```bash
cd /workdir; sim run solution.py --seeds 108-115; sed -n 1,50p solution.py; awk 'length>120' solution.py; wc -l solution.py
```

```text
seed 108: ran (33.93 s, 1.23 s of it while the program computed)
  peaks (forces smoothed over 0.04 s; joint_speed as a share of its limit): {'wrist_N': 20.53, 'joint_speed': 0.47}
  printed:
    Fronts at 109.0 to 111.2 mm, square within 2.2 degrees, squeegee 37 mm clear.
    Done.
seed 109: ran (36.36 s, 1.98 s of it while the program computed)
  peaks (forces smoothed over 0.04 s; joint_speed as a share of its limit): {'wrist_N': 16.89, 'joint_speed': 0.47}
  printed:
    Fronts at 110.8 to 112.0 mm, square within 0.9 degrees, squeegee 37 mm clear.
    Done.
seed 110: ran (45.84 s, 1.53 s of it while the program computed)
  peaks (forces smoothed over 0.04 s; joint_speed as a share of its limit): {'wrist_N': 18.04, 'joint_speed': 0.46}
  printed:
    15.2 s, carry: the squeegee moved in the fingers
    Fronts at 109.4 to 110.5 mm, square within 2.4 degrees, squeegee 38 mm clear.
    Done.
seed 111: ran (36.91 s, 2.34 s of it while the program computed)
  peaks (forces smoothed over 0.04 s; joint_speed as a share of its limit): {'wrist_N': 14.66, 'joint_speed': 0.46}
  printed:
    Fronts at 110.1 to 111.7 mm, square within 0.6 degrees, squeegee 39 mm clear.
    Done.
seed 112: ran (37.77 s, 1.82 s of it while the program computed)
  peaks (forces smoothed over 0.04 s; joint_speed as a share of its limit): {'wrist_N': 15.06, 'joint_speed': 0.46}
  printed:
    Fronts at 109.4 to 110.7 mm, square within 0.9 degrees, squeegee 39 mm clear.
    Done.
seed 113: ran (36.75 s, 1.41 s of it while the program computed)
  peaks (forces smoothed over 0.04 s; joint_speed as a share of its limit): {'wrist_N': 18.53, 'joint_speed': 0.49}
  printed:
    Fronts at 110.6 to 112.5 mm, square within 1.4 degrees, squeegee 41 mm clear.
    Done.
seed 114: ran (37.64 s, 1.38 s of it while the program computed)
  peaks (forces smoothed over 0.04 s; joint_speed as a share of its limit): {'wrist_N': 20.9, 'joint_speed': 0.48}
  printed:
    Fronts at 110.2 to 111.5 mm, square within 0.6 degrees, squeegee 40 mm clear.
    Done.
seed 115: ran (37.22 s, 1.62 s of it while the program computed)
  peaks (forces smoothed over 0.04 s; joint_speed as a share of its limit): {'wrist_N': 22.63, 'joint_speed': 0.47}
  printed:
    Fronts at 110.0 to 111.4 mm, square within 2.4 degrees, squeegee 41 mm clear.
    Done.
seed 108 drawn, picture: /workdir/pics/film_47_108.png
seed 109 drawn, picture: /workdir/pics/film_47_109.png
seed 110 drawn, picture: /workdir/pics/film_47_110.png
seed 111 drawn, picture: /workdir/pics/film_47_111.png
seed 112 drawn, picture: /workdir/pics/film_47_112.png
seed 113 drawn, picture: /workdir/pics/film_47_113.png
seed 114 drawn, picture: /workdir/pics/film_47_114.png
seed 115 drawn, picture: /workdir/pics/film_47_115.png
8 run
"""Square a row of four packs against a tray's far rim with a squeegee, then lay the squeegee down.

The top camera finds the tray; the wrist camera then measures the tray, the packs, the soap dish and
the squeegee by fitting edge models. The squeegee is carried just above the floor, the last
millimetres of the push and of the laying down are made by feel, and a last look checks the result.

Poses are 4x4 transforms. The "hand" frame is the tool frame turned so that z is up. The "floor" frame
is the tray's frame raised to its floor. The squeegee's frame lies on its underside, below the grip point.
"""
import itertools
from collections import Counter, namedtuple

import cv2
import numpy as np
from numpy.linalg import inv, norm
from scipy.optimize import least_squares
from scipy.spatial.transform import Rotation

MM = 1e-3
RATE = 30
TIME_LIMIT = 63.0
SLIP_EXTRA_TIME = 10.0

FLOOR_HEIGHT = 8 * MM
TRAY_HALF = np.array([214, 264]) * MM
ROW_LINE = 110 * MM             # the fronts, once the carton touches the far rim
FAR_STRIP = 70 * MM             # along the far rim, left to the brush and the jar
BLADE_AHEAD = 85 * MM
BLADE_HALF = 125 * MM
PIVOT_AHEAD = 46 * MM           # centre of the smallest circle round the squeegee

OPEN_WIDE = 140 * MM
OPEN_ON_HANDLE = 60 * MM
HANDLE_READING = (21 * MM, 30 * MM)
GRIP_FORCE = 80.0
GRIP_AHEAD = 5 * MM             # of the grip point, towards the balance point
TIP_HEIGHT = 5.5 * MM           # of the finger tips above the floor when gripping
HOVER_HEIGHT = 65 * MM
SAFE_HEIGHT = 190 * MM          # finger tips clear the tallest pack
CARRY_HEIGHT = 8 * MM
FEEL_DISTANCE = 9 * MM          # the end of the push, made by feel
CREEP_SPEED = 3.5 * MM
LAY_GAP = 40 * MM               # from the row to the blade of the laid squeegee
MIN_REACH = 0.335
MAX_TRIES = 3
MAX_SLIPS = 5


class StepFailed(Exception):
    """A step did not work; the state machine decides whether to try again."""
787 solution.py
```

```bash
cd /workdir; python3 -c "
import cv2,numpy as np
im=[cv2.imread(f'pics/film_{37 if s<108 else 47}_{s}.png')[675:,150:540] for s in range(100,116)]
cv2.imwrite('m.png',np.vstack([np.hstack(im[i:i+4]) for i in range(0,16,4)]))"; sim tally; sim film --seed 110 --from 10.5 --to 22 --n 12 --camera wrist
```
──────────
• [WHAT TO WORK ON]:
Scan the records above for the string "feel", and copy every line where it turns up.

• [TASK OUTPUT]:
millimetres of the push and of the laying down are made by feel, and a last look checks the result.
FEEL_DISTANCE = 9 * MM          # the end of the push, made by feel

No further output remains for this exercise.